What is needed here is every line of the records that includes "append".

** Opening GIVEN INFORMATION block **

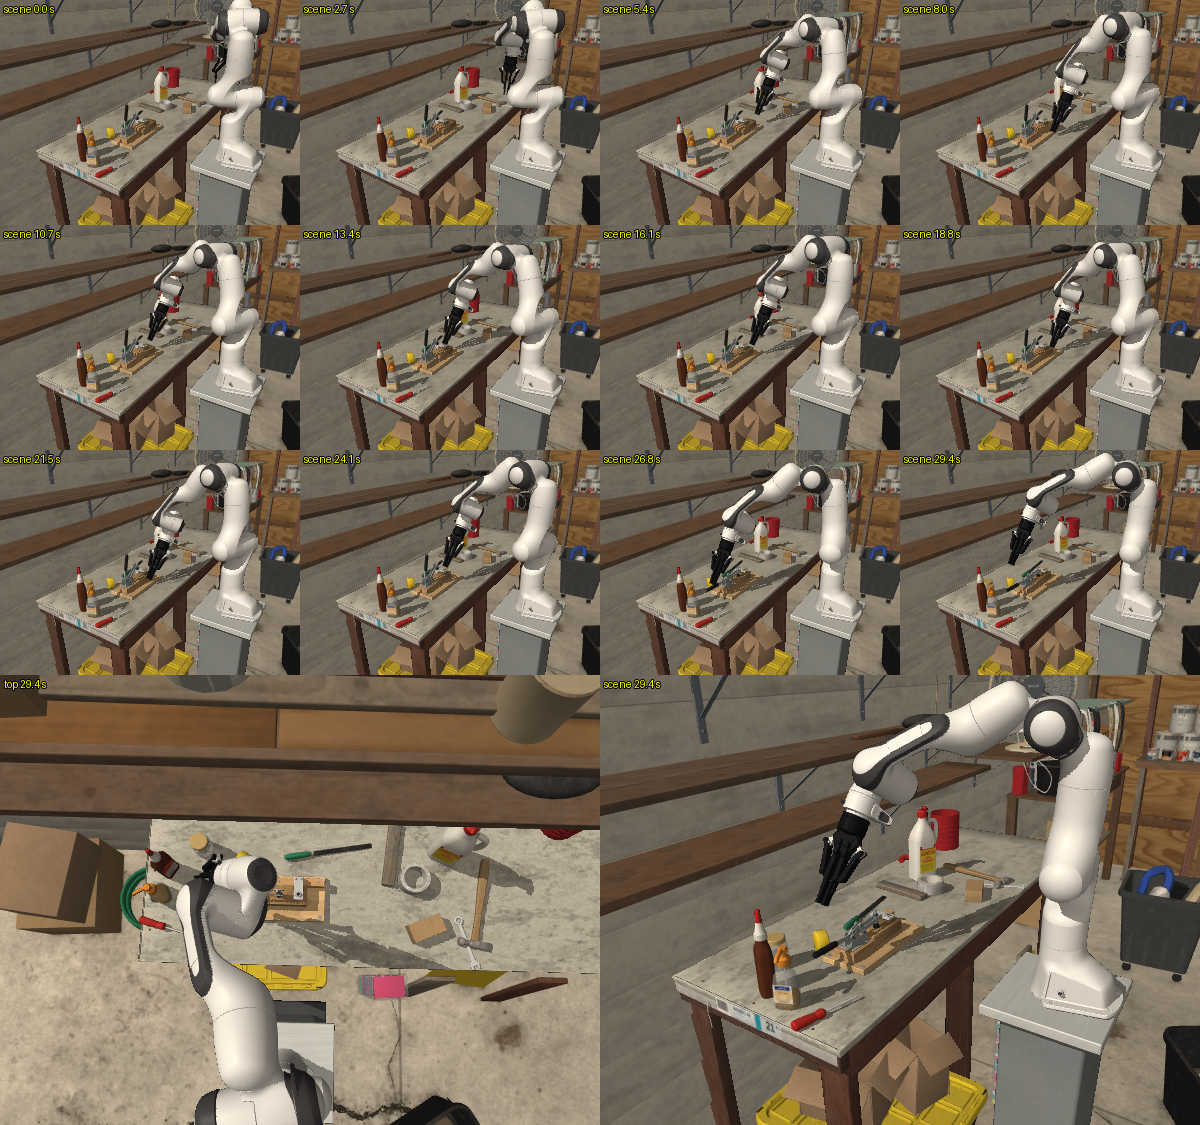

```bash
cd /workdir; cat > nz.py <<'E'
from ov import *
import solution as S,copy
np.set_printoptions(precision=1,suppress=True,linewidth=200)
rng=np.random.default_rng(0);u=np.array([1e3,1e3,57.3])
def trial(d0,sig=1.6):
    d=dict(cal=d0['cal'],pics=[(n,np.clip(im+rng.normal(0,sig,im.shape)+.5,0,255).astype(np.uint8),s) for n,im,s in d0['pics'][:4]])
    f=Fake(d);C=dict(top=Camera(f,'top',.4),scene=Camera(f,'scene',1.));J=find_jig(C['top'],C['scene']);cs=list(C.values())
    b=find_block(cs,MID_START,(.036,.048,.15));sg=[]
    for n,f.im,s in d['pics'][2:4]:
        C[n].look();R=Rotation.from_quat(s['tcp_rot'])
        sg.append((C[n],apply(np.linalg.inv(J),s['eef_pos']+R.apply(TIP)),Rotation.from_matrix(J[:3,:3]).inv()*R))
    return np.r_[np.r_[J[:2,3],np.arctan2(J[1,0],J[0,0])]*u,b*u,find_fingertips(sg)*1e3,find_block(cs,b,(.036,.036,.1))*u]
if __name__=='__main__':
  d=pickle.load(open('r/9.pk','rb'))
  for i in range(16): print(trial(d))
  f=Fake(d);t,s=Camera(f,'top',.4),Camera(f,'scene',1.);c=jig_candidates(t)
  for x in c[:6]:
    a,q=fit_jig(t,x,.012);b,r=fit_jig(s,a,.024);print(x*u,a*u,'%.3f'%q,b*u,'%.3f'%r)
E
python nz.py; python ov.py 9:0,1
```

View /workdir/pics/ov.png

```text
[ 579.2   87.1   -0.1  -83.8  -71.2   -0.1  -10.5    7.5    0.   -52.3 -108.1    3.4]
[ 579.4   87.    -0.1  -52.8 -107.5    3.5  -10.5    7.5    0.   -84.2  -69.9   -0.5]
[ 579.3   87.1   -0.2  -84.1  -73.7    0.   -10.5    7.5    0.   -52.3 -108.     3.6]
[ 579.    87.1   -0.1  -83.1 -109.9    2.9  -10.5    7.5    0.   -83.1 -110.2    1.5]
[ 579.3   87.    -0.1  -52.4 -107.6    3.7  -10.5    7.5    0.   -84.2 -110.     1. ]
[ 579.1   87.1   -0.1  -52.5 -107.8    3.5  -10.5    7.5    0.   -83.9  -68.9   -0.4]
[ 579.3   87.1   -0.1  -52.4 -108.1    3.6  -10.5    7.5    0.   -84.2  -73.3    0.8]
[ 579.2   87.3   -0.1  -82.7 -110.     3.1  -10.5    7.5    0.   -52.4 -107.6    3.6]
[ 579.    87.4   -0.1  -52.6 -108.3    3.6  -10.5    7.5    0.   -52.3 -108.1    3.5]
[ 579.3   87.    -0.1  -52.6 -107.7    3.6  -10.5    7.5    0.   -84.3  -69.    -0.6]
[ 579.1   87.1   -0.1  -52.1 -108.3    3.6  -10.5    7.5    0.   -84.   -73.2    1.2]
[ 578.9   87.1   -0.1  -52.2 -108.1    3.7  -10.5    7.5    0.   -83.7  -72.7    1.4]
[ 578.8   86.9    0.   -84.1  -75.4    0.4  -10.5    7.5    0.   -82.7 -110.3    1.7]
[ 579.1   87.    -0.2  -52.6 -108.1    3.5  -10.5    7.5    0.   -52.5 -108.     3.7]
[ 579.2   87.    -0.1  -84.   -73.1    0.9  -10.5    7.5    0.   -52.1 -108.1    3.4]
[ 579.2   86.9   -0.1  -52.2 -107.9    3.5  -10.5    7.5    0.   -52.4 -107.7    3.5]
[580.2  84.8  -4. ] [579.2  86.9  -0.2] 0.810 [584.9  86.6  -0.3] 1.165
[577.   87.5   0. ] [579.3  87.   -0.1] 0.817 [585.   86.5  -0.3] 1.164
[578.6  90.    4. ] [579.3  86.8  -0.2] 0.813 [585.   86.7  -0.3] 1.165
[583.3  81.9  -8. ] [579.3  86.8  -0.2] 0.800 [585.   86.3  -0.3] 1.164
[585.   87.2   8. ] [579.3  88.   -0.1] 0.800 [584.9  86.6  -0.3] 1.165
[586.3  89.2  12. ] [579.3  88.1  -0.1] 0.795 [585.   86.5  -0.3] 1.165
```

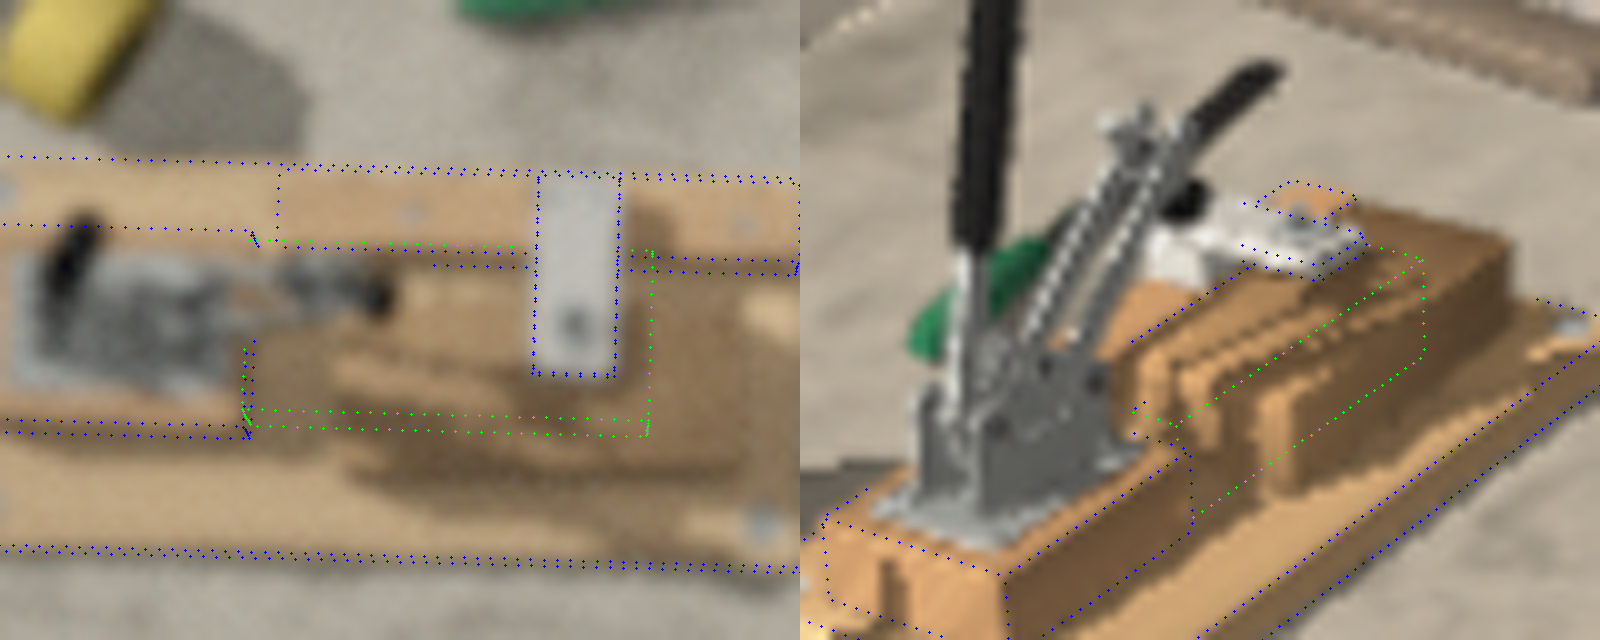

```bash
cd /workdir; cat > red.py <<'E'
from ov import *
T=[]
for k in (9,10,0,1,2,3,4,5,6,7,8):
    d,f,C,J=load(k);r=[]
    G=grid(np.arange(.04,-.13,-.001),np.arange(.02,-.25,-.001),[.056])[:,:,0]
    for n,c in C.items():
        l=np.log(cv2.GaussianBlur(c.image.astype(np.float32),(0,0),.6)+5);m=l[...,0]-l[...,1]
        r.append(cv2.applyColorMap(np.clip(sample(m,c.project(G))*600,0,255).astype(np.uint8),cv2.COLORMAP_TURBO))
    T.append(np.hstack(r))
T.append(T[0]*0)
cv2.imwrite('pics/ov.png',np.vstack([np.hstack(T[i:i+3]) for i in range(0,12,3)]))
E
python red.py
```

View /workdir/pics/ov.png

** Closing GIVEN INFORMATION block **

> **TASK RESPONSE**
        sg.append((C[n],apply(np.linalg.inv(J),s['eef_pos']+R.apply(TIP)),Rotation.from_matrix(J[:3,:3]).inv()*R))
        r.append(cv2.applyColorMap(np.clip(sample(m,c.project(G))*600,0,255).astype(np.uint8),cv2.COLORMAP_TURBO))
    T.append(np.hstack(r))
T.append(T[0]*0)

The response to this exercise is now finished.